The Broken Magic System: I Level Up by Failing

Chapter 7: Chasing Down The Damn Truth



Chapter 7) Chasing Down The Damn Truth

The decision had already been made, at least, in Cael's mind.

He stood by the window, the last rays of sunlight warming the cold frame as he stared out at the city below. His expression was unreadable, but something deep in his eyes flickered with restrained fire. Behind him, Vey leaned against the wall, arms crossed.

"So you really want to go back there?" Vey finally asked. His voice was calm, but there was a tension beneath it, like a taut string waiting to snap.
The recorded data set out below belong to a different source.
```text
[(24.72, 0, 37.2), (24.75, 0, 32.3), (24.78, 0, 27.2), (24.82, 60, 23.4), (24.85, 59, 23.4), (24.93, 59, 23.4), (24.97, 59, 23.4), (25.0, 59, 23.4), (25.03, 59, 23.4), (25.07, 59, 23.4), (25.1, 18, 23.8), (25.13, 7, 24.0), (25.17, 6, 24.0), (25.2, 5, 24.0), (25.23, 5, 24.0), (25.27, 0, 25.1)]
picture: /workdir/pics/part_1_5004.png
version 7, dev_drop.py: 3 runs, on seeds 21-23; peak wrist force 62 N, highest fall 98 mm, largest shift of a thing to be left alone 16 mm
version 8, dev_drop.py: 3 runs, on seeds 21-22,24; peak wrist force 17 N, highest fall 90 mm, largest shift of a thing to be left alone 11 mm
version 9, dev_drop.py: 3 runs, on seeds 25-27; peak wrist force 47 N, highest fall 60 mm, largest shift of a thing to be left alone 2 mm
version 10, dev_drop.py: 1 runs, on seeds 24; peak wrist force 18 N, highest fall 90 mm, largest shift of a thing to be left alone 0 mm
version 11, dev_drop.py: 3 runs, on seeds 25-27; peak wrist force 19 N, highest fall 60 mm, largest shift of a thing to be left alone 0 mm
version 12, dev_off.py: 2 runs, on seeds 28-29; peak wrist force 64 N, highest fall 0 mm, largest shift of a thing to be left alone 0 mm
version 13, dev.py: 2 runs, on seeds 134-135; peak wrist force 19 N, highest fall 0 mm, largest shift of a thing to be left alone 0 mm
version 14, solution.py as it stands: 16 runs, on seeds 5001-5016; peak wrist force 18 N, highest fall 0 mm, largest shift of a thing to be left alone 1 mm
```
Cael nodded slowly. "They tortured me in that place. I need to know why. I need to understand what they were trying to break out of me." His hand tightened into a fist. "And if the black market is involved, if it's all connected, then I want answers. I'm not just going back for closure."

"Revenge?" Vey tilted his head.

"Answers first," Cael replied. "But if revenge comes along the way... I won't stop it."

For a few seconds, silence hung between them.

Then Vey shrugged. "Alright. I'll go with you."

Cael turned. "You don't have to."

"I know," Vey said simply. "But you think I'm going to let you walk into that place alone?"

Cael let out a breath he didn't realize he'd been holding. "Thanks."

"I'm not doing it for you," Vey added with a grin. "I'm doing it for the drama."

Cael smirked, but didn't argue. He turned and began packing.

While Cael methodically slipped a small knife into a hidden pocket of his jacket and checked the rest of his gear, Vey stayed as he was, unmoving. Watching. Waiting.

"You're not bringing anything?" Cael asked, glancing at him.

Vey shrugged again. "I don't need to. If things go south, I have myself."

"Confident."

"Prepared," Vey corrected.

It was close to twilight when they left the dorms. The streets were quieter than usual, though the ambient hum of the city was still present, distant traffic, murmurs from open windows, a dog barking far away. The zone they were headed toward wasn't just unfamiliar. It was forbidden. It was the kind of place where the lights dimmed without reason and the shadows stretched a little too long.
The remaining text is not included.